The sinister motive behind the MOA
By Neal Cruz
Philippine Daily Inquirer
First Posted 01:15:00 08/06/2008 The question is, “Why?” Why is the administration of President Gloria Macapagal-Arroyo entering into an agreement with the Moro Islamic Liberation Front (MILF) that it knows it cannot implement? Many provisions of the Memorandum of Agreement (MOA) are unconstitutional. To be implemented, the Constitution will have to be changed and a federal system of government installed. The Constitution cannot be changed before the presidential election of 2010 because of lack of time. Therefore President Arroyo will be out of office before even the first steps of the MOA can begin to be implemented.
If provisions of the MOA are not implemented, the MILF can say the government negotiated in bad faith and declare independence because it already has all the elements of a state: government, people, territory and international recognition. So instead of peace, the MOA will bring instability and most probably violence.
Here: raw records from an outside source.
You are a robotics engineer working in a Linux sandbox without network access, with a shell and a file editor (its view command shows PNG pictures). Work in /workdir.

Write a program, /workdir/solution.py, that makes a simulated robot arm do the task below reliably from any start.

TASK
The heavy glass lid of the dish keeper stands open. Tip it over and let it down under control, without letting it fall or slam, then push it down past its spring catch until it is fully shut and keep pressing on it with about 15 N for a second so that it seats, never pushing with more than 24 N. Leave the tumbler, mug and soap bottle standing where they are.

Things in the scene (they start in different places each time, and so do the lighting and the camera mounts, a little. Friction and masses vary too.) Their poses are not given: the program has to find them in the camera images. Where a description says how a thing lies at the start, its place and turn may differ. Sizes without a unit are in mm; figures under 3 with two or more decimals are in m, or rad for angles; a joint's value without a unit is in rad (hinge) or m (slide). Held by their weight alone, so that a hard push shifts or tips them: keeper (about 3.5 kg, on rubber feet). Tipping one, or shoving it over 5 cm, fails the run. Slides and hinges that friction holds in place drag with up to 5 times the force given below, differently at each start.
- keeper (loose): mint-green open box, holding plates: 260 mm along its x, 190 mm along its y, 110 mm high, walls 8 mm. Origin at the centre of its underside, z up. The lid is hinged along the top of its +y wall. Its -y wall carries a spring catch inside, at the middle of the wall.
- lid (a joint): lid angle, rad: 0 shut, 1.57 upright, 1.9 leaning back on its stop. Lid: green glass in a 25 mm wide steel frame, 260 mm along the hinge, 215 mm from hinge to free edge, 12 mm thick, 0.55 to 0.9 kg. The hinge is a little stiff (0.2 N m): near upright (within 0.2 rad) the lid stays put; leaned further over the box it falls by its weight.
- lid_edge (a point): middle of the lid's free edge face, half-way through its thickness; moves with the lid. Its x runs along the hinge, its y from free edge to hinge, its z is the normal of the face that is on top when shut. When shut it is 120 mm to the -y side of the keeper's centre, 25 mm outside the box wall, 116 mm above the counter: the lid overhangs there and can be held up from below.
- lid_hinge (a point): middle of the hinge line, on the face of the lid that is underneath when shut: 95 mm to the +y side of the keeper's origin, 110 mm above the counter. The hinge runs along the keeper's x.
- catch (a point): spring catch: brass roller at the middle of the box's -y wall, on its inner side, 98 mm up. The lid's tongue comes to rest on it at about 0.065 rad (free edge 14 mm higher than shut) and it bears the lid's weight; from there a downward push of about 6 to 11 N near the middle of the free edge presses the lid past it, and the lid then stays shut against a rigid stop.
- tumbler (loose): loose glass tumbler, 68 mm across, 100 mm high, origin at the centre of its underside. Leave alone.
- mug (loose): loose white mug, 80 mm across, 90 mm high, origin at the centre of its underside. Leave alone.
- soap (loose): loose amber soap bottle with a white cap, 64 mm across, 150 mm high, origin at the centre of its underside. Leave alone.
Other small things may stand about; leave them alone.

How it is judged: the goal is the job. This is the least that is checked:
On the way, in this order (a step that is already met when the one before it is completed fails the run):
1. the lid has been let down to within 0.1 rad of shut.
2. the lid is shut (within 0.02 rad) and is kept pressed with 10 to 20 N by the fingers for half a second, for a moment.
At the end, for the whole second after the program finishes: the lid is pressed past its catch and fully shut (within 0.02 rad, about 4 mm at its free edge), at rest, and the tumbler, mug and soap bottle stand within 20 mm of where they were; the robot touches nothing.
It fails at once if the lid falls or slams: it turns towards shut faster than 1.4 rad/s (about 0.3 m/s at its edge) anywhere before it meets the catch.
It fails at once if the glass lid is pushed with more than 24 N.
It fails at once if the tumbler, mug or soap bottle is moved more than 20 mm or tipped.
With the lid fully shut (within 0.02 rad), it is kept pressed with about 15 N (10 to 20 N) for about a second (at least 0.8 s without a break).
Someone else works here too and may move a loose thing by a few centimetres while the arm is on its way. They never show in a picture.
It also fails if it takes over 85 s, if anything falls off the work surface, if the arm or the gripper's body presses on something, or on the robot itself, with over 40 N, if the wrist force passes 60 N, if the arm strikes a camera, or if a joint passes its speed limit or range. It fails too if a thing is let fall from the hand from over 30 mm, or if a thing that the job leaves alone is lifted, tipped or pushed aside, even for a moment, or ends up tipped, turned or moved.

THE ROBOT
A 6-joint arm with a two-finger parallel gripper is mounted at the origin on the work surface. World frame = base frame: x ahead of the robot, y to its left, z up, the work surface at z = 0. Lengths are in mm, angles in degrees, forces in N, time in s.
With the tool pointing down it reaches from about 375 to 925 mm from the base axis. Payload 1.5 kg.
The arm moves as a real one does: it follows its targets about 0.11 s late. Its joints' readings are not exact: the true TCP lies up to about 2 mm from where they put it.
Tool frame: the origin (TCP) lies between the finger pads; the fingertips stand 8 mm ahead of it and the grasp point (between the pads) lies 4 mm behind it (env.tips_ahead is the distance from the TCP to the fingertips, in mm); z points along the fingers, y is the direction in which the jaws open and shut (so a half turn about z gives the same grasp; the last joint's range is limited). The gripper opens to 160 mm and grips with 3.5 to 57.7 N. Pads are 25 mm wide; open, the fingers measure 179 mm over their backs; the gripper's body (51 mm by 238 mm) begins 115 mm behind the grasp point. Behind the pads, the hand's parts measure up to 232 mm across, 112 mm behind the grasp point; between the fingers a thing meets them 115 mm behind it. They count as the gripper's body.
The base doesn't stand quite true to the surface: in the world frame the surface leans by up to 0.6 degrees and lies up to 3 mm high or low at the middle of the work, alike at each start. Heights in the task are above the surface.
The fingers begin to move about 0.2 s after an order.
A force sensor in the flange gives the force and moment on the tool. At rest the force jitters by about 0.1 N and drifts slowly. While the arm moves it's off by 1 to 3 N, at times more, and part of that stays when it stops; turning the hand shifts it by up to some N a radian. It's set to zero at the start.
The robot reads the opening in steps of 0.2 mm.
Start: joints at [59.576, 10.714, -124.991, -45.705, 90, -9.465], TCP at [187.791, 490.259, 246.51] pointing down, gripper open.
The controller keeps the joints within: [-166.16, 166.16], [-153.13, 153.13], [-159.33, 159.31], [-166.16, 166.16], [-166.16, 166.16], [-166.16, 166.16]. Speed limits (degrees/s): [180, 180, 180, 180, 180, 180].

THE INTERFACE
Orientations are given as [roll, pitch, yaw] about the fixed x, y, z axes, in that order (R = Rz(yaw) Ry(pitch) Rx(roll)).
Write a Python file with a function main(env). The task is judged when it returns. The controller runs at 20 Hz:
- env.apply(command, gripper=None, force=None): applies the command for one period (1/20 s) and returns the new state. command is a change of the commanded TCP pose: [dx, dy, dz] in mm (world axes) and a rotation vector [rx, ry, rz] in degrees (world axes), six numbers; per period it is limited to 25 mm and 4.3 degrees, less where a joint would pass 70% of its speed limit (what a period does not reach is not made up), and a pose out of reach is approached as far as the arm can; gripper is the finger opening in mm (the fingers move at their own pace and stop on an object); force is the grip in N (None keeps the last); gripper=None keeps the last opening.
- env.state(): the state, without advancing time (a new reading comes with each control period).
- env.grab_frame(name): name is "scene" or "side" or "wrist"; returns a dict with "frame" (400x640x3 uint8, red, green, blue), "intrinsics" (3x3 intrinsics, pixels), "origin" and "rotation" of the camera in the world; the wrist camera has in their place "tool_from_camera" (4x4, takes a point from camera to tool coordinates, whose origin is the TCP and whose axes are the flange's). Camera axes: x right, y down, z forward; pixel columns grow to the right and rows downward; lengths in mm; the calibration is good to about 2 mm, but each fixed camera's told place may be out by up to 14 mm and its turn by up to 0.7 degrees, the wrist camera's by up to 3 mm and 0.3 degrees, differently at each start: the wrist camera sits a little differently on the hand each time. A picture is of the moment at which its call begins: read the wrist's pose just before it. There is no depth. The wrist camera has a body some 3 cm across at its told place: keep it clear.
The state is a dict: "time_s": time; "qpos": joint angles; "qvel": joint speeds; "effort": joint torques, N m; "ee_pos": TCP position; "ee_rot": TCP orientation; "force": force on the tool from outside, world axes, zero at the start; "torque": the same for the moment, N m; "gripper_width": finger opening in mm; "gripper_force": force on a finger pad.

And why are they so much in a hurry to have the MOA signed? It would have been signed Tuesday had not the Supreme Court issued a temporary restraining order. It really looks like the MOA was railroaded. There were no consultations before it was drafted. Local government officials were not consulted, the people of the areas to be affected were not consulted, Congress was not consulted.
The government said there will be consultations after the signing. What, consultations will be done after the agreement becomes a done deal? This is the first time I have heard of an agreement being concluded and signed before consultations with those to be affected are made. What if the people do not approve of the contents of the MOA? Can the done deal still be undone? Of course not.
The Arroyo administration suddenly came up with the announcement that a MOA would be signed in Malaysia within a few days. Very few even knew what the MOA contained; it was so secret. Hermogenes Esperon, the President’s peace adviser, distributed copies to generals during the weekend but not to the senators and congressmen. The Inquirer got a copy from one of the generals and published its contents last Monday, but many top public officials were in the dark about the provisions of the MOA. Most of them read it for the first time in the Inquirer. Why did the “peace” (?) panel, or the administration, behave that way?
At the Kapihan sa Manila media forum last Monday, past, present and future senators discussed the meaning of the developments surrounding the MOA. Former Senate President Franklin Drilon, Sen. Francis Escudero, and a future senator, Adel Tamano, a Muslim, speculated on the reasons behind the actions of the administration regarding the MOA and their conclusion is that the motive is very sinister.
The reason for the secrecy and the haste, they said, is that they knew it would never pass scrutiny. They also speculated that the government knew that the MOA cannot be implemented and therefore it would bring instability and violence instead of peace. So why are they doing this?
Aha, it is a clever, roundabout way to keep Ms Arroyo in power.
If violence spreads in Mindanao (it has already started in Iligan City: A congressman there texted Drilon that armed Muslims invaded some “barangay” [neighborhood district] there and Christians have started arming themselves), the President can have an excuse to declare martial law in Mindanao. Then when some bombs explode in the Visayas, Luzon and Metro Manila (remember when a few bombings in the metropolis and the fake ambush of then-minister of defense Juan Ponce Enrile gave Ferdinand Marcos the excuse to declare martial law in 1972?), martial law can be declared in the whole country.
With martial rule, the President can rule by decree, elections can be suspended, and Ms Arroyo will stay in power—indefinitely, until martial law is lifted and new elections are called, by which time the rules may have been changed, including allowing Ms Arroyo to run for a third term.
Speculation, yes, but it is possible. And if it is possible, you cannot rule it out. And with Ms Arroyo, you never know what is brewing in that little brain of hers.
But why would she want to stay on when she has had nothing but problems since she became president by forcibly pushing President Joseph Estrada out with the connivance of the Supreme Court, and for which she became the most hated president the Philippines ever had? Because when she is no longer president, she would no longer be immune from suit, so she would be inundated with cases, especially for graft the penalty for which is capital punishment. So if you are in her place, what will you do? Will you not try to hold on to power for as long as you can?
With her latest caper, however, she may not be able to even finish her term. Drilon said ceding a part of Philippine territory to the MILF—as the MOA will do—is an impeachable offense. Sen. Aquilino Pimentel Jr., ironically the champion of federalism, has a stronger word for it: treason.
By the way, what will it do to our claim to Sabah? Will it be part of the ancestral domain of the Bangsamoro Juridical Entity? (Remember, it belongs to the Sultanate of Sulu, whose latest sultan complains that he was not consulted on the MOA.) Maybe not. Maybe we will finally lose Sabah. The MOA will be signed in Malaysia. Do you think Malaysia will allow the signing inside its territory of a document that will take away Sabah from its federation?